4. Empirical Results and Benchmarks
Dialogue Systems
Experimental SGA values in CompliBench show that off-the-shelf proprietary LLM-based judges (such as GPT-5, Gemini-3) achieve SGA in the 90–93% range across Healthcare, Insurance, and Airline domains. Open-source backbones like Qwen3-8B achieve sub-50% SGA without fine-tuning but reach 87–89% after specialized SFT. No classical reward model baseline exceeds 60% SGA (Yang et al., 14 Apr 2026).
| Model | Healthcare SGA | Insurance SGA | Airline SGA |
|---|---|---|---|
| GPT-5 | 92.9% | 91.9% | 91.7% |
| Gemini-3-pro | 92.4% | 91.7% | 87.7% |
| Qwen3-8B (SFT) | 87.1% | 89.1% | 88.6% |
Clinical Decision Models
SGA in AD-Reasoning is reflected in 2–3 percentage point improvements in accuracy on NIA-AA-conformant classifications after introducing strict rule-based verifiable rewards during reinforcement fine-tuning, compared to baselines trained without explicit guideline enforcement (Chen et al., 25 Mar 2026).
Segmentation
Guideline-consistent segmentation methods achieve gIoU values up to 80.6% on hand-curated, strictly guideline-adherent test sets, outperforming zero-shot and non-iterative baselines by wide margins (Vats et al., 4 Sep 2025). The SGA analogue here is the zero-issue count on manual evaluations.

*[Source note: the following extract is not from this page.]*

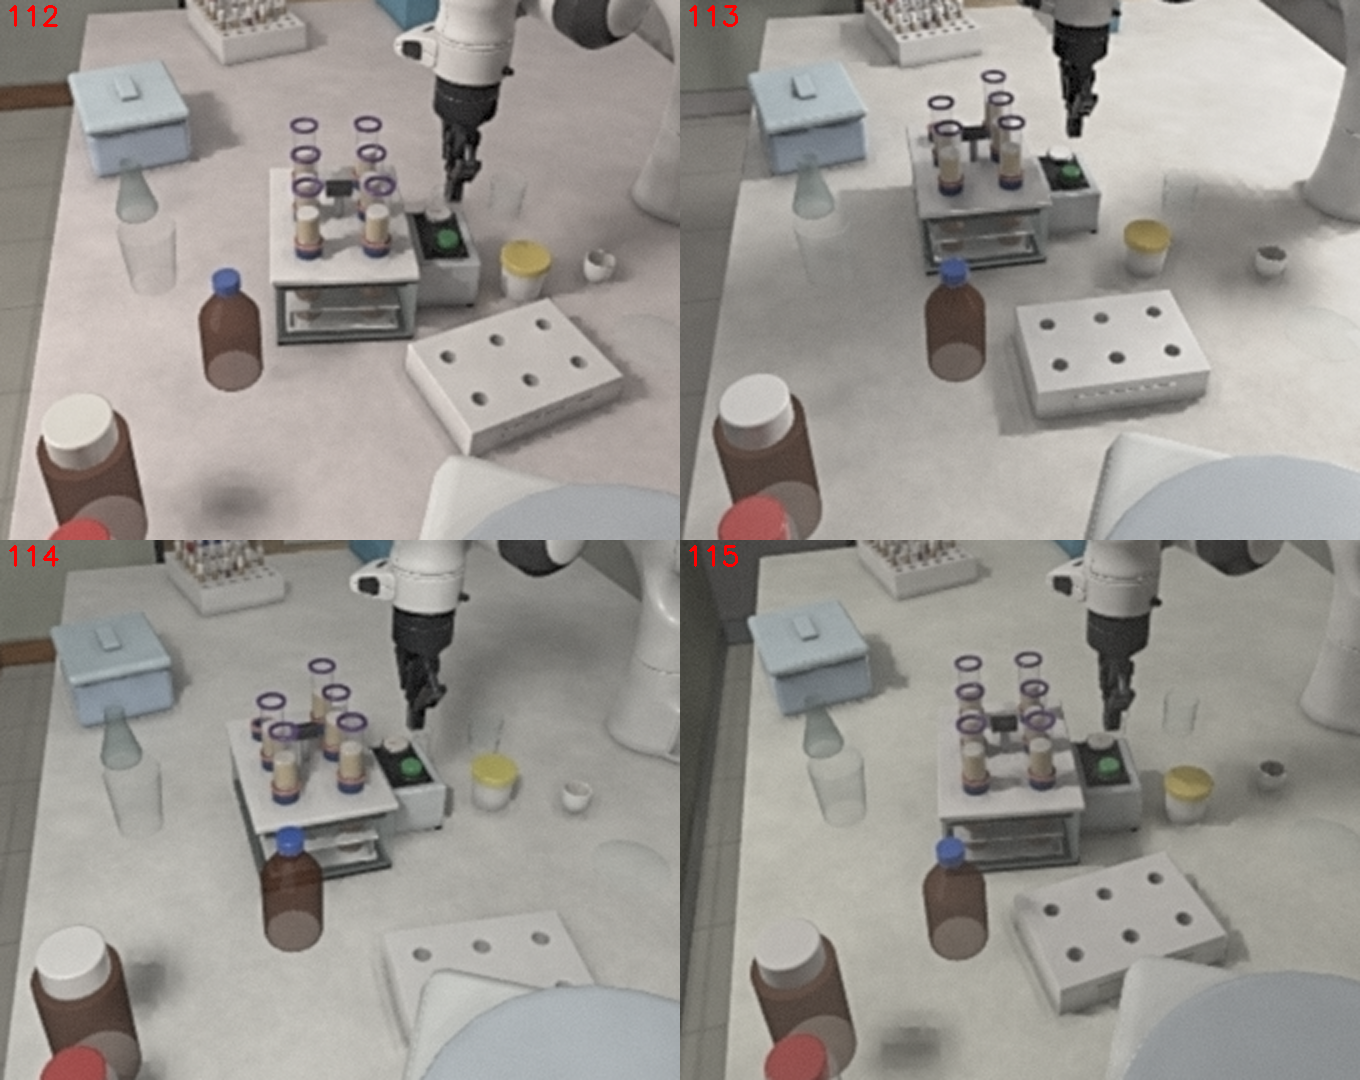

5. Error Analysis and Domain Effects
SGA performance is sensitive to the complexity and ambiguity of application guidelines:
- Workflow-heavy domains: Insurance and Airline domains reveal many SGA errors due to scope misattribution and near-duplicate workflow steps.
- Conditional/semantic domains: Healthcare settings elicit SGA failures from reasoning-chain mistakes and incomplete conditional logic.

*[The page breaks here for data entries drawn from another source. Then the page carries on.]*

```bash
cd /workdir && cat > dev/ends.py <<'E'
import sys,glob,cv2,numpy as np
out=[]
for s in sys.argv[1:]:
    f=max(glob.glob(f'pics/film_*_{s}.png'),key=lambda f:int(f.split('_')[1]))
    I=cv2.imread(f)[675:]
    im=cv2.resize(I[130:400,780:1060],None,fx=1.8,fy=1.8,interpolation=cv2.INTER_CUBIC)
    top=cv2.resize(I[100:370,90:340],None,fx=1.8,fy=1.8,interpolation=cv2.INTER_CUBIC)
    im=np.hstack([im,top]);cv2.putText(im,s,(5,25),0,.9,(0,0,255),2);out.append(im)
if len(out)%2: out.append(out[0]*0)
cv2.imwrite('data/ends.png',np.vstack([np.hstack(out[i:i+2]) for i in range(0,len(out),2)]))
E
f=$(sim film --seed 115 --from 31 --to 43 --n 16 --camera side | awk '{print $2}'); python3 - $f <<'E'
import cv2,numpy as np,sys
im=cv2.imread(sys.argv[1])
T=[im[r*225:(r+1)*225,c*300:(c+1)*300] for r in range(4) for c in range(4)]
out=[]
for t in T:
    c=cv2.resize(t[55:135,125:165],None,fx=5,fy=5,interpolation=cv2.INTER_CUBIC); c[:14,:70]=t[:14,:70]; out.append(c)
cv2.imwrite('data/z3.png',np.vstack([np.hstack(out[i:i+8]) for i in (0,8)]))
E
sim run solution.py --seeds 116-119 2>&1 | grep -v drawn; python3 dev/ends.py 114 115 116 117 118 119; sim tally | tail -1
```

- Segmentation: Dense scenes or competing instance definitions drive persistent low-impact violations, even with iterative RL-based refinement (Vats et al., 4 Sep 2025).
Analysis of error types guides targeted fine-tuning and rule clarification strategies, as over-strict verifiers may undercount admissible linguistic or structural variants.
6. Limitations and Extensions
- Verifier brittleness: Rule-based SGA checkers may lack robustness to paraphrase and partially correct variants. In clinical settings, this can lead to underestimation of clinically usable outputs (Chen et al., 25 Mar 2026).
- Generalizability: Fine-tuned LLM judges for SGA generalize well between structurally similar domains (e.g., Insurance ↔ Airline), but may require retraining for more diverse guideline types or output schemas (Yang et al., 14 Apr 2026).
- Guideline evolution: In computer vision, changing or extending guideline sets historically required model retraining; multi-agent or RL approaches promise training-free compliance under evolving textual rules (Vats et al., 4 Sep 2025).
Proposed extensions include learnable reward components, more nuanced (softer) schema constraints, and enhanced handling of free-text clinical evidence and operational triggers. SGA as a metric is likely to persist or expand as model auditing and traceability requirements grow in regulated or high-stakes domains.
7. Distinctions from Related Metrics
While SGA is closely related to overall accuracy, it is substantially more stringent. Standard accuracy metrics permit partial matches or isolated correctness, while SGA credits only predictions that satisfy all explicit and implicit guideline requirements in aggregate. Baseline and ablation analyses consistently show a non-trivial delta—often several percentage points—between SGA and looser accuracy or recall measures, highlighting SGA’s value as a high-precision, high-sensitivity compliance metric in settings where partial conformity is insufficient (Chen et al., 25 Mar 2026, Yang et al., 14 Apr 2026).